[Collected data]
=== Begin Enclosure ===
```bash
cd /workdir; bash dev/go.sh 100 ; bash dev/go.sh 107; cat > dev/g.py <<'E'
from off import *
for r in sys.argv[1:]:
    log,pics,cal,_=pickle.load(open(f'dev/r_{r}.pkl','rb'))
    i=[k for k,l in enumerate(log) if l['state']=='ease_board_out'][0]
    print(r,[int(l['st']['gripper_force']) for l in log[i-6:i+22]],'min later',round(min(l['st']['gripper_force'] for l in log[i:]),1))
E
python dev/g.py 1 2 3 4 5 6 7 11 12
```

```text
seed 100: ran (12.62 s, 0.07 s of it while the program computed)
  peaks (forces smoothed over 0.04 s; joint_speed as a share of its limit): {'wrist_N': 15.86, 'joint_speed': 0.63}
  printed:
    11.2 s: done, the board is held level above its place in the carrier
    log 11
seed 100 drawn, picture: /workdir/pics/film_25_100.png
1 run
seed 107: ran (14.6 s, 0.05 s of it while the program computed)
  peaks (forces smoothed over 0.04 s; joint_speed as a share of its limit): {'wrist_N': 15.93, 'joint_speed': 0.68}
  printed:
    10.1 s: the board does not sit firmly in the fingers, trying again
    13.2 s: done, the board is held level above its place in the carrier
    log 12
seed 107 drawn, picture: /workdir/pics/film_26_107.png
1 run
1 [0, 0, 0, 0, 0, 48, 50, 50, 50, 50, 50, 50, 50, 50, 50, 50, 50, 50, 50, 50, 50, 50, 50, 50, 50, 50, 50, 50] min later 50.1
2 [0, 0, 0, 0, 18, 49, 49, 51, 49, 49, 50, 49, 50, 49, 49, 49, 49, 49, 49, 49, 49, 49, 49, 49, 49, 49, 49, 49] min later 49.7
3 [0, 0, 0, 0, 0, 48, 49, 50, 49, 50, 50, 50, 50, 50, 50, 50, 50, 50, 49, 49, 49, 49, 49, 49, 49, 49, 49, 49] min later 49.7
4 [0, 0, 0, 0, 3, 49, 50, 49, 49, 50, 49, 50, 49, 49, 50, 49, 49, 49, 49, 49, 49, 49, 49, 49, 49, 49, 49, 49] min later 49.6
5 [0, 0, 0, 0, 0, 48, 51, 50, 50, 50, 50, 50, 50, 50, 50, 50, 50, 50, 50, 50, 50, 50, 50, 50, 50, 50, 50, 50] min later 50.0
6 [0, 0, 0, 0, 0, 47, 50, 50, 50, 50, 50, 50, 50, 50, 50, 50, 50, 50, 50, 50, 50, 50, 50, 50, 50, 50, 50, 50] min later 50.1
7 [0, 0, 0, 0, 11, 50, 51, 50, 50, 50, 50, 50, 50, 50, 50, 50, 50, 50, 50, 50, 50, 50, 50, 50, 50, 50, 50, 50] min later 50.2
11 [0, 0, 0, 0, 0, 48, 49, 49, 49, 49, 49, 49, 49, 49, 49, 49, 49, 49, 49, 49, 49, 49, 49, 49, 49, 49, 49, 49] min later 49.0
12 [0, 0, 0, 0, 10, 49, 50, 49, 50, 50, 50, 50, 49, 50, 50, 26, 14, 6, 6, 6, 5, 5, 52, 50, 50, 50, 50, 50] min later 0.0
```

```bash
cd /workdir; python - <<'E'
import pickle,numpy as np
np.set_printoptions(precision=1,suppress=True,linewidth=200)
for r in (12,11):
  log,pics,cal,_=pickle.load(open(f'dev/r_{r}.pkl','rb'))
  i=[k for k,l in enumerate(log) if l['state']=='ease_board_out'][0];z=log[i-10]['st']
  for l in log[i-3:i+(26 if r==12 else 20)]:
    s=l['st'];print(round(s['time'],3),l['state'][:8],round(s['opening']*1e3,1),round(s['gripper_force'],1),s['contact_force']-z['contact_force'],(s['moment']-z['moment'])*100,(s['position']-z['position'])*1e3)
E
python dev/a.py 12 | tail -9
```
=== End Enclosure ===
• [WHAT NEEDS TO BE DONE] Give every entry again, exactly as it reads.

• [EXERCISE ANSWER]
```bash
cd /workdir; bash dev/go.sh 100 ; bash dev/go.sh 107; cat > dev/g.py <<'E'
from off import *
for r in sys.argv[1:]:
    log,pics,cal,_=pickle.load(open(f'dev/r_{r}.pkl','rb'))
    i=[k for k,l in enumerate(log) if l['state']=='ease_board_out'][0]
    print(r,[int(l['st']['gripper_force']) for l in log[i-6:i+22]],'min later',round(min(l['st']['gripper_force'] for l in log[i:]),1))
E
python dev/g.py 1 2 3 4 5 6 7 11 12
```

```text
seed 100: ran (12.62 s, 0.07 s of it while the program computed)
  peaks (forces smoothed over 0.04 s; joint_speed as a share of its limit): {'wrist_N': 15.86, 'joint_speed': 0.63}
  printed:
    11.2 s: done, the board is held level above its place in the carrier
    log 11
seed 100 drawn, picture: /workdir/pics/film_25_100.png
1 run
seed 107: ran (14.6 s, 0.05 s of it while the program computed)
  peaks (forces smoothed over 0.04 s; joint_speed as a share of its limit): {'wrist_N': 15.93, 'joint_speed': 0.68}
  printed:
    10.1 s: the board does not sit firmly in the fingers, trying again
    13.2 s: done, the board is held level above its place in the carrier
    log 12
seed 107 drawn, picture: /workdir/pics/film_26_107.png
1 run
1 [0, 0, 0, 0, 0, 48, 50, 50, 50, 50, 50, 50, 50, 50, 50, 50, 50, 50, 50, 50, 50, 50, 50, 50, 50, 50, 50, 50] min later 50.1
2 [0, 0, 0, 0, 18, 49, 49, 51, 49, 49, 50, 49, 50, 49, 49, 49, 49, 49, 49, 49, 49, 49, 49, 49, 49, 49, 49, 49] min later 49.7
3 [0, 0, 0, 0, 0, 48, 49, 50, 49, 50, 50, 50, 50, 50, 50, 50, 50, 50, 49, 49, 49, 49, 49, 49, 49, 49, 49, 49] min later 49.7
4 [0, 0, 0, 0, 3, 49, 50, 49, 49, 50, 49, 50, 49, 49, 50, 49, 49, 49, 49, 49, 49, 49, 49, 49, 49, 49, 49, 49] min later 49.6
5 [0, 0, 0, 0, 0, 48, 51, 50, 50, 50, 50, 50, 50, 50, 50, 50, 50, 50, 50, 50, 50, 50, 50, 50, 50, 50, 50, 50] min later 50.0
6 [0, 0, 0, 0, 0, 47, 50, 50, 50, 50, 50, 50, 50, 50, 50, 50, 50, 50, 50, 50, 50, 50, 50, 50, 50, 50, 50, 50] min later 50.1
7 [0, 0, 0, 0, 11, 50, 51, 50, 50, 50, 50, 50, 50, 50, 50, 50, 50, 50, 50, 50, 50, 50, 50, 50, 50, 50, 50, 50] min later 50.2
11 [0, 0, 0, 0, 0, 48, 49, 49, 49, 49, 49, 49, 49, 49, 49, 49, 49, 49, 49, 49, 49, 49, 49, 49, 49, 49, 49, 49] min later 49.0
12 [0, 0, 0, 0, 10, 49, 50, 49, 50, 50, 50, 50, 49, 50, 50, 26, 14, 6, 6, 6, 5, 5, 52, 50, 50, 50, 50, 50] min later 0.0
```

```bash
cd /workdir; python - <<'E'
import pickle,numpy as np
np.set_printoptions(precision=1,suppress=True,linewidth=200)
for r in (12,11):
  log,pics,cal,_=pickle.load(open(f'dev/r_{r}.pkl','rb'))
  i=[k for k,l in enumerate(log) if l['state']=='ease_board_out'][0];z=log[i-10]['st']
  for l in log[i-3:i+(26 if r==12 else 20)]:
    s=l['st'];print(round(s['time'],3),l['state'][:8],round(s['opening']*1e3,1),round(s['gripper_force'],1),s['contact_force']-z['contact_force'],(s['moment']-z['moment'])*100,(s['position']-z['position'])*1e3)
E
python dev/a.py 12 | tail -9
```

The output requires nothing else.